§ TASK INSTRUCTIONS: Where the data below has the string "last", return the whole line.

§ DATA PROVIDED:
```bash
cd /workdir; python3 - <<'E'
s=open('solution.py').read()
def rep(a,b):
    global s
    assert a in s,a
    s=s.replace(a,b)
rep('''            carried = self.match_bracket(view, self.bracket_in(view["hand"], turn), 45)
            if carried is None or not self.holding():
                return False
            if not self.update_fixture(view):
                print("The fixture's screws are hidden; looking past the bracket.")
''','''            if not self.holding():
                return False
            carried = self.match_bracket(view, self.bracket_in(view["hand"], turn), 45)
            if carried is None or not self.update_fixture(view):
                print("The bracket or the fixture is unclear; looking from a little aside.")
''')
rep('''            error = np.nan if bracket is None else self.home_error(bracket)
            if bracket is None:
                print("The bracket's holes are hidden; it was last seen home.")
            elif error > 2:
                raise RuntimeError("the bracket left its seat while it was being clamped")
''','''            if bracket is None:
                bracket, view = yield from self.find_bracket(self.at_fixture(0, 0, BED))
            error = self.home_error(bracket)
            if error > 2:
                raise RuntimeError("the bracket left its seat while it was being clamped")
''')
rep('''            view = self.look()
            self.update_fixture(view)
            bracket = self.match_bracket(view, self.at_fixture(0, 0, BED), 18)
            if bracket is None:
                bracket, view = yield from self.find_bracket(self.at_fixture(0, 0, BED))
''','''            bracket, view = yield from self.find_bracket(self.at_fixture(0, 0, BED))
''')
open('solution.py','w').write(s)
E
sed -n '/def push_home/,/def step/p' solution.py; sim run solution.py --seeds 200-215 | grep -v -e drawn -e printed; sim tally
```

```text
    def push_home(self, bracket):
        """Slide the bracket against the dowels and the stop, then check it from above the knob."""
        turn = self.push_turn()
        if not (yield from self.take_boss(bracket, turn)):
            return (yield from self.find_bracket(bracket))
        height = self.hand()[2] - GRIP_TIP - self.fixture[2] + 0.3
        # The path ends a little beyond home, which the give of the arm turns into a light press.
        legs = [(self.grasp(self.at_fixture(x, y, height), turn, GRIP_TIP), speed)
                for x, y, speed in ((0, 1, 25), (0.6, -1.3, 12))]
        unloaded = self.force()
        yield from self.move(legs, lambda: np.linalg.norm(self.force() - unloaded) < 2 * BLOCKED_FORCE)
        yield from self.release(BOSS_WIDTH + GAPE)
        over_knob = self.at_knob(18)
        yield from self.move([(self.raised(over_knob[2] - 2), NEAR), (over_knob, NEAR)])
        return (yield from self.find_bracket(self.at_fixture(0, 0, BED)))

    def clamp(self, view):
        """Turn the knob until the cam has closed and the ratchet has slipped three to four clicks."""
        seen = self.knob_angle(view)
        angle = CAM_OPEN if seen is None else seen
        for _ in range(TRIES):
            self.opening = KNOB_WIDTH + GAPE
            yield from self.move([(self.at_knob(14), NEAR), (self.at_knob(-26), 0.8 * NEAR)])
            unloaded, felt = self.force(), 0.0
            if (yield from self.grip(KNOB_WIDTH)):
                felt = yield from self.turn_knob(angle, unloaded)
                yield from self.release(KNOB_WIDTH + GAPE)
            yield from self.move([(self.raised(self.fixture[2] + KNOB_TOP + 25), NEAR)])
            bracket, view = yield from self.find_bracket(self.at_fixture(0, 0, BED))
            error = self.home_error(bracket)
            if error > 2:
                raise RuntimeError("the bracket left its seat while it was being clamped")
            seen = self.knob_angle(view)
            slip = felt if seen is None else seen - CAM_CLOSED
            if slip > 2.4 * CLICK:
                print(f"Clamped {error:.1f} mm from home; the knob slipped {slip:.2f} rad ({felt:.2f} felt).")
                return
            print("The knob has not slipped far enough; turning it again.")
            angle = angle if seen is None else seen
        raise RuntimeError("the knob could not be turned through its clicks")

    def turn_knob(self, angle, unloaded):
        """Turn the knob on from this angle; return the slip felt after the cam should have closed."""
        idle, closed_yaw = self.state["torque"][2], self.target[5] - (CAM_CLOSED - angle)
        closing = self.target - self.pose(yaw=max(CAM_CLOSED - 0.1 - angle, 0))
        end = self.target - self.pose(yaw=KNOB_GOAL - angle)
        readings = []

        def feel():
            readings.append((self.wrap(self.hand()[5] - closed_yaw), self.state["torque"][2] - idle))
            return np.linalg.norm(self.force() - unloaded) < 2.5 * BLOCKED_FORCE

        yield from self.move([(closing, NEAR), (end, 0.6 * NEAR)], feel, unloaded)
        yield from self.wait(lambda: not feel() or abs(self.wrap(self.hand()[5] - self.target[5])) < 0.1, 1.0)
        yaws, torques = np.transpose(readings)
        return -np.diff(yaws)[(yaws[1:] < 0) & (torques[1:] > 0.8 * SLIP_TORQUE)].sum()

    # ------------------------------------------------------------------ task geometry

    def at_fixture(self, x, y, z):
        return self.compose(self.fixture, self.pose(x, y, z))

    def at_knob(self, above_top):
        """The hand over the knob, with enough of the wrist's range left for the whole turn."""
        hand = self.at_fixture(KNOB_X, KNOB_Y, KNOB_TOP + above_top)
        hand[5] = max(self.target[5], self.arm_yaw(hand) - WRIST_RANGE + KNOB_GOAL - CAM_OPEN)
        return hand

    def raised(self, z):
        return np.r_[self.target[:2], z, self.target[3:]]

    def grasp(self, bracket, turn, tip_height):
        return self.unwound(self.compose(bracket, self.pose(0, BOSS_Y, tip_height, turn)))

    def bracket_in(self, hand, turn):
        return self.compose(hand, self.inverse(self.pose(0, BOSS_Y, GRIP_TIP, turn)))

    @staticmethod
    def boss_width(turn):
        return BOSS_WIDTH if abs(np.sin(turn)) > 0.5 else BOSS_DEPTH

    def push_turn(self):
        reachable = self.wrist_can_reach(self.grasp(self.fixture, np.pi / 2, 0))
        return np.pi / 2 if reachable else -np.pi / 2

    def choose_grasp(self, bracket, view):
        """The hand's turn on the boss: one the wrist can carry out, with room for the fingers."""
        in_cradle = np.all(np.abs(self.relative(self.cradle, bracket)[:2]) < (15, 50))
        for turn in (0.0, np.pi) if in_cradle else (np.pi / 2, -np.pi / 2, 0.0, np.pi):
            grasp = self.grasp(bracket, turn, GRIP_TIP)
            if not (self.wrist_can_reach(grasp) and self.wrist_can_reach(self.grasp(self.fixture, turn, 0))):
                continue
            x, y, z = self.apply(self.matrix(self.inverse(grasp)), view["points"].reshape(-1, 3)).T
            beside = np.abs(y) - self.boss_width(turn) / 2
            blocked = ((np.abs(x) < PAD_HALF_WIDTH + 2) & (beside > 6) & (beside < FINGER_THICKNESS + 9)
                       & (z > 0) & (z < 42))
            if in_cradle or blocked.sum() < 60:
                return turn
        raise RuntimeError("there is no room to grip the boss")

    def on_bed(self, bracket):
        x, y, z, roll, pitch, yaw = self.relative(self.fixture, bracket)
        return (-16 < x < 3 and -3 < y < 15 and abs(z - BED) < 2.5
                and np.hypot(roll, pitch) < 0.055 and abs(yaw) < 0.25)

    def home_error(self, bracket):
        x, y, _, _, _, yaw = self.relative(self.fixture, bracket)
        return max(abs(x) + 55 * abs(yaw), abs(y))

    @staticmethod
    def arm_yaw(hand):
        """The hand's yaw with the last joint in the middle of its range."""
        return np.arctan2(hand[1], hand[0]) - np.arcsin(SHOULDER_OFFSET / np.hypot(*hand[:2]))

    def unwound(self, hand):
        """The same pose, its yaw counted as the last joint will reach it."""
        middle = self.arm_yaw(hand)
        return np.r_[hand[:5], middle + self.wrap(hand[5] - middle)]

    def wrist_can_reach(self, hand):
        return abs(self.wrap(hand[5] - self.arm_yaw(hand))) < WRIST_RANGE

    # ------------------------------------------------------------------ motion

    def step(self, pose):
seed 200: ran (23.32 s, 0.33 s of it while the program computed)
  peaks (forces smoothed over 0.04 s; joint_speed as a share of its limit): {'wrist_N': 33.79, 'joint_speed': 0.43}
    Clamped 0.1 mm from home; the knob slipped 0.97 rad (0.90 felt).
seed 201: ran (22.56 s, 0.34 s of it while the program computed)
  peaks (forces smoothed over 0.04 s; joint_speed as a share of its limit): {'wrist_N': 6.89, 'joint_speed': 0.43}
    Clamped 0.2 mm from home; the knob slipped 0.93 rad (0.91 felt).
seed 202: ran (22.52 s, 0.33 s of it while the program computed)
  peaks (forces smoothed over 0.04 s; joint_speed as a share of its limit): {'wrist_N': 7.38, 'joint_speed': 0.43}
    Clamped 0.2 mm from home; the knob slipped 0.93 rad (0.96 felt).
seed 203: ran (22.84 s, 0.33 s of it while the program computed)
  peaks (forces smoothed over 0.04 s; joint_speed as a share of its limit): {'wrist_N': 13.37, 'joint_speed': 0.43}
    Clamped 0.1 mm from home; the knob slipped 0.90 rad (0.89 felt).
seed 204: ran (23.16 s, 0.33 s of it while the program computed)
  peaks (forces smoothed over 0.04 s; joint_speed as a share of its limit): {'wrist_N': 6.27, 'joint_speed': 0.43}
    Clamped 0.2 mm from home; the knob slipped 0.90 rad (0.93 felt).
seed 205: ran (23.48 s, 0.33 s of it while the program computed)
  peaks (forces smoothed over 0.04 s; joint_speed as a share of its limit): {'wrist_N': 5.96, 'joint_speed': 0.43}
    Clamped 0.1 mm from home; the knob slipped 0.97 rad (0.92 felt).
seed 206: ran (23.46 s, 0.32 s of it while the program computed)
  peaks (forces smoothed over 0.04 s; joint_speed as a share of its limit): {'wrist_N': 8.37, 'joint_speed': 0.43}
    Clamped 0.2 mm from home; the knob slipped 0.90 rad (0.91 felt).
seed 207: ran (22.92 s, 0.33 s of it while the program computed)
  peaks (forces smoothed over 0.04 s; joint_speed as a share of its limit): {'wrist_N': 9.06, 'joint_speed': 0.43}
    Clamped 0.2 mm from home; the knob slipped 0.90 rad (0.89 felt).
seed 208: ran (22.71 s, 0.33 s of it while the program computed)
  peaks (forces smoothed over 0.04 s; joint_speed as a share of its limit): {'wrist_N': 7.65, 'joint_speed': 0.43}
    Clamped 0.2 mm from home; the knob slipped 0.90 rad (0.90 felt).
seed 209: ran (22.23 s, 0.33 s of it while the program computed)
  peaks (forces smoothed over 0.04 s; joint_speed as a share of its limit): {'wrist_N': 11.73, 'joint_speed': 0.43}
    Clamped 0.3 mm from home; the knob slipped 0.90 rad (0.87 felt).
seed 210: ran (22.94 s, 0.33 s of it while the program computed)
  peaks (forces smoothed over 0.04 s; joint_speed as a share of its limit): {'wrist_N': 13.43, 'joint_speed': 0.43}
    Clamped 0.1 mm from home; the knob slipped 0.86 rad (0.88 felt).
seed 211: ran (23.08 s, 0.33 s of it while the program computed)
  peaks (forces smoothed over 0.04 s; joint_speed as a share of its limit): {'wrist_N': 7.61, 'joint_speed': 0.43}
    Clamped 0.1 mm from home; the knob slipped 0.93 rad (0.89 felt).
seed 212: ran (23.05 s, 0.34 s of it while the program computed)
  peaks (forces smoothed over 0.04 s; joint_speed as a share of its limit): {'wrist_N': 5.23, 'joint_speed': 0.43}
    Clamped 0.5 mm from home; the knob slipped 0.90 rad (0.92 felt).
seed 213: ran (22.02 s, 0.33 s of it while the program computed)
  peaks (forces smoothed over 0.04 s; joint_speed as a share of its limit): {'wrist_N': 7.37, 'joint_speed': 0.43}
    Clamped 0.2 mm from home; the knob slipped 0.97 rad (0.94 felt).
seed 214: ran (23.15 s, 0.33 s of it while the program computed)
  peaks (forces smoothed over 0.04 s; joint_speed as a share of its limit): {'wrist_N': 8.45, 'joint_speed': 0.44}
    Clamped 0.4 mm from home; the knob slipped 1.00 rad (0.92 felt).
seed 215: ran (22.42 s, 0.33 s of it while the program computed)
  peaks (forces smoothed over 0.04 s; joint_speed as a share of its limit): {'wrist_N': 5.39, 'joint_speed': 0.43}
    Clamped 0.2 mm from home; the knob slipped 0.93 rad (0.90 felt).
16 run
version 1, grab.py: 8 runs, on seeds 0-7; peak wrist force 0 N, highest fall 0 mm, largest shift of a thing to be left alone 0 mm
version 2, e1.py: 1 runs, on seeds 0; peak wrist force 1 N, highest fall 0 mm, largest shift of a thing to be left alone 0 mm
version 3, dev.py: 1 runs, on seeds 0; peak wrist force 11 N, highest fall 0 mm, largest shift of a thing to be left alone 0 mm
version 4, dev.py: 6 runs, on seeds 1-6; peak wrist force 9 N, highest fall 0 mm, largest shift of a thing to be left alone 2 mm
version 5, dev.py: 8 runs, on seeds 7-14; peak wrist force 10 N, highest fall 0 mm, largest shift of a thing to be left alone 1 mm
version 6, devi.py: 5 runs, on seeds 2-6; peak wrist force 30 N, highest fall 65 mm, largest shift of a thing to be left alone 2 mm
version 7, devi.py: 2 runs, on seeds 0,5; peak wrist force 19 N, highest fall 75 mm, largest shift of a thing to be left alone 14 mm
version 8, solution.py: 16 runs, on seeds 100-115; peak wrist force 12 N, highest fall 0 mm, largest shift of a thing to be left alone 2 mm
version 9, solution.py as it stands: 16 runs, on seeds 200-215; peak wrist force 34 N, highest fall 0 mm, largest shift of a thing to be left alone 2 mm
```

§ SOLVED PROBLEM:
                print("The bracket's holes are hidden; it was last seen home.")
        """The hand's yaw with the last joint in the middle of its range."""
        """The same pose, its yaw counted as the last joint will reach it."""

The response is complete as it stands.